Il consigliere Braia commenta le dichiarazioni di Junker e Monti sulla politica europea

Le parole del presidente dell’Eurogruppo Jean-Claude Juncker per il quale noi politici “Sappiamo bene cosa fare e che quello che non sappiamo è come farci rieleggere dopo averlo fatto”, e la dichiarazione di Monti al convegno organizzato a Milano da Confindustria “Cambia Italia riforme per crescere”, in cui ha ricordato che “ognuno deve cedere qualcosa rispetto al legittimo interesse di parte “, meritano una riflessione profonda anche di tutta la politica lucana, chiamata oggi come non mai ad anteporre gli interessi generali alle carriere personali.

Il paradigma secondo cui “conservare lo status quo” mette più al riparo le carriere politiche che un atteggiamento riformatore quanto mai utile al paese, non ha più ragione di esistere in un mondo che cambia e si evolve in maniera netta veloce ed incontrovertibile.

Gli interessi delle comunità oggi si difendono se in maniera netta e decisa si mettendo in atto riforme coraggiose ed incisive, in grado di rendere più semplice, trasparente ed efficiente la pubblica amministrazione, rendendone più efficace la relativa spesa, sostenendo in maniera intelligente il sistema delle piccole e medie imprese nel loro percorso di aggregazione e crescita competitiva e stabilendo con la grande impresa regole chiare e trasparenti e rapporti leali di reciproca convenienza, mettendo a loro disposizione da una parte anche strumenti di flessibilità sul lavoro possibili ma pretendendo investimenti adeguati e comportamenti eticamente corretti come quelli chiesti dal Presidente Monti a Marchionne della FIAT, nell’incontro di qualche giorno fa.
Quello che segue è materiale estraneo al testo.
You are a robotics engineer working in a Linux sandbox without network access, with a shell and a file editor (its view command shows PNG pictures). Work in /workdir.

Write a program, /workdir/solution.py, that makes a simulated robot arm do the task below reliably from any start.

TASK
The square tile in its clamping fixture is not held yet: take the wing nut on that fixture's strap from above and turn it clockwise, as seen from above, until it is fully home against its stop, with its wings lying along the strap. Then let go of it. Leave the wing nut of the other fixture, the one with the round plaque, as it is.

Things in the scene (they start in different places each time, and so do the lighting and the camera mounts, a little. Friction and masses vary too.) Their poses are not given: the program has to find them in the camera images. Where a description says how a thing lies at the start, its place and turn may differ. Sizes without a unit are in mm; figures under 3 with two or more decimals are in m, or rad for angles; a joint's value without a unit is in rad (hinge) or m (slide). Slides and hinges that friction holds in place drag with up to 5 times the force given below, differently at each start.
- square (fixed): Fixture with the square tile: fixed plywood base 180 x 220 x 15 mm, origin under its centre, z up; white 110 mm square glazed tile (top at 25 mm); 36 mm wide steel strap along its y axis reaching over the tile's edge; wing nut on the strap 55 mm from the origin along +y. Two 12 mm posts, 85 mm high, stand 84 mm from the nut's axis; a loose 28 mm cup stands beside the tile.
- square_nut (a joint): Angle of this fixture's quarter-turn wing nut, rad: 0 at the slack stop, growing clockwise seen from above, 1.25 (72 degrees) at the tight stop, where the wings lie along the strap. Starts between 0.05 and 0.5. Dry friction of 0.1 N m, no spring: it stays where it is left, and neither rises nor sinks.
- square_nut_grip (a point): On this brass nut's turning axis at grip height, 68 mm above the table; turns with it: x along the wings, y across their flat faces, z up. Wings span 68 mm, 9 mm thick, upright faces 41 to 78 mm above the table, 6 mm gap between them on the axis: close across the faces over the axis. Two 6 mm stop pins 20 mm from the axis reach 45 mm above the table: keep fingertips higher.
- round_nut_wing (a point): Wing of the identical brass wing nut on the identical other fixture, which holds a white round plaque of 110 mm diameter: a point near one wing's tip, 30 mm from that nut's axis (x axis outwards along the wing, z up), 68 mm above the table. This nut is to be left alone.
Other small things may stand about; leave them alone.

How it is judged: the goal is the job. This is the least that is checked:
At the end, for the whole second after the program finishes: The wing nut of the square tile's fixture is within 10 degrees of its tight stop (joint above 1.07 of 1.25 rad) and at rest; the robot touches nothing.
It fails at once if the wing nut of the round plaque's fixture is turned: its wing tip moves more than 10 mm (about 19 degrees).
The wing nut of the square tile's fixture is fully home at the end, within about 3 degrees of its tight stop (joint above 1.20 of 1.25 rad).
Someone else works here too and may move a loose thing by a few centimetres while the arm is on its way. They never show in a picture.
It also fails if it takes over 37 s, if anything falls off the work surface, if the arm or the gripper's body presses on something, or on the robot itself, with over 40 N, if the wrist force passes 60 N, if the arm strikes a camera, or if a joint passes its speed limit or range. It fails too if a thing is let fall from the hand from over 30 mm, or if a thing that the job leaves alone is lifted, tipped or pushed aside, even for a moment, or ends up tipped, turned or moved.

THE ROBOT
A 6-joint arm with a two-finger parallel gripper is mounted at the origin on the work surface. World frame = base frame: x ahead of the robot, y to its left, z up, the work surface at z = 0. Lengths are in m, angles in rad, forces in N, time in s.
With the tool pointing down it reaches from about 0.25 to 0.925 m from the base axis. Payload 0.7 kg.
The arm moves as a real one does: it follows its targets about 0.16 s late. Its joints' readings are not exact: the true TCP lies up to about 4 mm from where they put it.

Guai se in questo contesto di grande difficoltà sociale ed economica, “noi politici” pensassimo ed agissimo inseguendo un presunto tanto facile quanto illusorio consenso, con atteggiamenti populistici e demagogici, nella convinzione di poter ottenere un effimero quanto improbabile ritorno elettorale, faremmo un danno straordinario non solo a noi stessi ma quello che più preme alla comunità che ognuno di noi è stato chiamato ad amministrare.

Al pari di un’accelerazione delle istruttorie per l’attuazione delle misure di sostegno del sistema produttivo lucano e di accompagnamento in particolare alle nostre piccole e medie imprese, anche il consiglio regionale della Basilicata e la maggioranza che la sostiene, come il governo nazionale, è chiamata, in maniera unitaria e condivisa, a concludere rapidamente, il processo di riforma in settori strategici e centrali come la sanità e l’ agricoltura, che dovranno rappresentare le nostre priorità sin dalle prossime settimane.

Per dirla con le parole dell’assessore Martorano, con l’approvazione del nuovo piano sanitario regionale si dovrà puntare, a ridurre gli sprechi , alzando il livello dell‘offerta e poiché per la gestione economica, ai trasferimenti dello stato «non si potrà che includere anche il concorso dei cittadini”, a questi dobbiamo offrire servizi e risposte, “dobbiamo chiedere e dobbiamo dare“, puntando piuttosto che a cercare un facile riscontro, a lavorare per salvare l’intero sistema meritando un solido e duraturo consenso.